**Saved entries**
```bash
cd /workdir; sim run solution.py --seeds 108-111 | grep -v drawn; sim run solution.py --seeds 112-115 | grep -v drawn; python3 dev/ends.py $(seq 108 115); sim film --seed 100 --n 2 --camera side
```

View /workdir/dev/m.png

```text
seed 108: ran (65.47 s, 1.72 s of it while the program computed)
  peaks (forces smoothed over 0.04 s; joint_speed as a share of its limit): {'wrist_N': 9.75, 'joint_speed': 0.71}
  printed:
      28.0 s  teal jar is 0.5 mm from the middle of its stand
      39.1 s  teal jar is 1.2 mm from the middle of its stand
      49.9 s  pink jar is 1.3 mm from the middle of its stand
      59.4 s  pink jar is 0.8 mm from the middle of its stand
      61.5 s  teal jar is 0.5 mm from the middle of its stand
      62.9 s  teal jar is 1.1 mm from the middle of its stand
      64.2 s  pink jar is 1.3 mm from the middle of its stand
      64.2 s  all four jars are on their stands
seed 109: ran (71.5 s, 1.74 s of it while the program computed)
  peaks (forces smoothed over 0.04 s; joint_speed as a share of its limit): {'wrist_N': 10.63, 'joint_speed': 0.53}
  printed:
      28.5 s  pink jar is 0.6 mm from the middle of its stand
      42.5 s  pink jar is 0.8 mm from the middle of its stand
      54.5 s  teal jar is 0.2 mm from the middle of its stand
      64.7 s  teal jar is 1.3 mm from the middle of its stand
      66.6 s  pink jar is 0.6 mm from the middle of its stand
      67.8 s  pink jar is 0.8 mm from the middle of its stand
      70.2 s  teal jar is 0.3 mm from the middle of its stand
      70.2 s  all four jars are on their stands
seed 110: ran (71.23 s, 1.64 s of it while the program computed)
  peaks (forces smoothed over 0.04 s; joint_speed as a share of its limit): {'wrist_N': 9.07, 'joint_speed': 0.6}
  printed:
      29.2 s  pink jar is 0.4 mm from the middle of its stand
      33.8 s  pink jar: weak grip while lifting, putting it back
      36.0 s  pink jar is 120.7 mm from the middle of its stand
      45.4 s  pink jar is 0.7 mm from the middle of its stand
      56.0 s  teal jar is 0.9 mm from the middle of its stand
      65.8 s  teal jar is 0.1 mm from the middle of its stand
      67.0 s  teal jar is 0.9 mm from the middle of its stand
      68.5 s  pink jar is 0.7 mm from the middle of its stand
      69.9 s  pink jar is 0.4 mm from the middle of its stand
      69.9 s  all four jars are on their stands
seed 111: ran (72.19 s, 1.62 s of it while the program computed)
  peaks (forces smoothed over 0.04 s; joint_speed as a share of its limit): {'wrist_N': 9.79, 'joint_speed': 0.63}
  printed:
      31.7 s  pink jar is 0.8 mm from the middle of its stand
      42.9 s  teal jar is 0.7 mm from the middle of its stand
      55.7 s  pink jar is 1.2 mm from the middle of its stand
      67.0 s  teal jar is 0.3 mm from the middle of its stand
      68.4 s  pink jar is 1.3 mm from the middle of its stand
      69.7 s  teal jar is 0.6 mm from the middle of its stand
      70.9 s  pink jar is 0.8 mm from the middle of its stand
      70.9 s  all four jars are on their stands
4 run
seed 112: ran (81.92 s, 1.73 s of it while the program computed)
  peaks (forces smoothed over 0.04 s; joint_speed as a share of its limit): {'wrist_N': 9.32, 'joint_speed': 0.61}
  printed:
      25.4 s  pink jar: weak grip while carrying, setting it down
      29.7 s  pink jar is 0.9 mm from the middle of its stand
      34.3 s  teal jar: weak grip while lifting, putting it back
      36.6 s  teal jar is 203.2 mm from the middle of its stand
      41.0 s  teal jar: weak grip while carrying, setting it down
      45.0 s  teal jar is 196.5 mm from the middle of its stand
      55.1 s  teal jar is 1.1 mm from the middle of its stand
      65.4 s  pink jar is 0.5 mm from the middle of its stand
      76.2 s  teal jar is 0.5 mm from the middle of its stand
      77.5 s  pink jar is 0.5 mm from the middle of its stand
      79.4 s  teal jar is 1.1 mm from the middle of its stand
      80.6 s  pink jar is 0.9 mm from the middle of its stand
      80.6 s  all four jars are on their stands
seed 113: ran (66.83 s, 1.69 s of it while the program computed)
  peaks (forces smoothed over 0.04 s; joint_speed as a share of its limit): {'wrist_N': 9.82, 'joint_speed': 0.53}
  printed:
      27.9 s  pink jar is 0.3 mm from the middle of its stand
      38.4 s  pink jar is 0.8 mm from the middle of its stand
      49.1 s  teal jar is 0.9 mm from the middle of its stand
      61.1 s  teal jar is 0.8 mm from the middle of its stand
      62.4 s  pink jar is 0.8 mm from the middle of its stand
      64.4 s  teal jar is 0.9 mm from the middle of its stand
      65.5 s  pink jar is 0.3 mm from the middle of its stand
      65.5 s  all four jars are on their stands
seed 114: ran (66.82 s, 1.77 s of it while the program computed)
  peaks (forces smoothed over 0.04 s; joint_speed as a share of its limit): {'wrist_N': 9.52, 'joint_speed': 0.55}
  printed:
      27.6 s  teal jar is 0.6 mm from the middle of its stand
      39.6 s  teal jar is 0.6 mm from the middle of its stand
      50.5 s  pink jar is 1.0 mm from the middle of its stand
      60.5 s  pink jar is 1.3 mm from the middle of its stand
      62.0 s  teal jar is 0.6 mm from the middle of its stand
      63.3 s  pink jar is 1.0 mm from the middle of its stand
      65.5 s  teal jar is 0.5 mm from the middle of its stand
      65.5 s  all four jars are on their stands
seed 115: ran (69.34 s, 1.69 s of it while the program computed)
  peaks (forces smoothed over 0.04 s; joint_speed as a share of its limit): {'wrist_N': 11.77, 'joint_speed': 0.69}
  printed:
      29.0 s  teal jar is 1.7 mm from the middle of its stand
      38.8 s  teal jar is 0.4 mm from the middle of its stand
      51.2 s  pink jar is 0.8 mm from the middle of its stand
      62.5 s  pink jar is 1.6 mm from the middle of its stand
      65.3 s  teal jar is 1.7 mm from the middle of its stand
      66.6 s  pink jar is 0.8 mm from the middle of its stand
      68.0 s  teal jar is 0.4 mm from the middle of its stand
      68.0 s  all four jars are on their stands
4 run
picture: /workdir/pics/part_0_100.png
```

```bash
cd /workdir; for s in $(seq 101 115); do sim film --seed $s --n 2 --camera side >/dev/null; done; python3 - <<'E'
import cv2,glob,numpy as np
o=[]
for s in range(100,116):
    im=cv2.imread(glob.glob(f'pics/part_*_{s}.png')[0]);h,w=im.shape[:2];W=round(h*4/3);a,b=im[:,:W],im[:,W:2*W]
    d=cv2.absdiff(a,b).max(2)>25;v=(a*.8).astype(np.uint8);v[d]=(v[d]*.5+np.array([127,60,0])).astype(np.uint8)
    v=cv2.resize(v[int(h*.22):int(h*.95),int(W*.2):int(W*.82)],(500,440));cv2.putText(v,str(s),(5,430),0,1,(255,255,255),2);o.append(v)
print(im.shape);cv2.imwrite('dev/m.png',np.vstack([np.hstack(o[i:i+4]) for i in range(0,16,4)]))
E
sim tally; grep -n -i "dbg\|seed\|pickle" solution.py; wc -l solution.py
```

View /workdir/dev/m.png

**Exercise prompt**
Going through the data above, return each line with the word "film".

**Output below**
cd /workdir; sim run solution.py --seeds 108-111 | grep -v drawn; sim run solution.py --seeds 112-115 | grep -v drawn; python3 dev/ends.py $(seq 108 115); sim film --seed 100 --n 2 --camera side
cd /workdir; for s in $(seq 101 115); do sim film --seed $s --n 2 --camera side >/dev/null; done; python3 - <<'E'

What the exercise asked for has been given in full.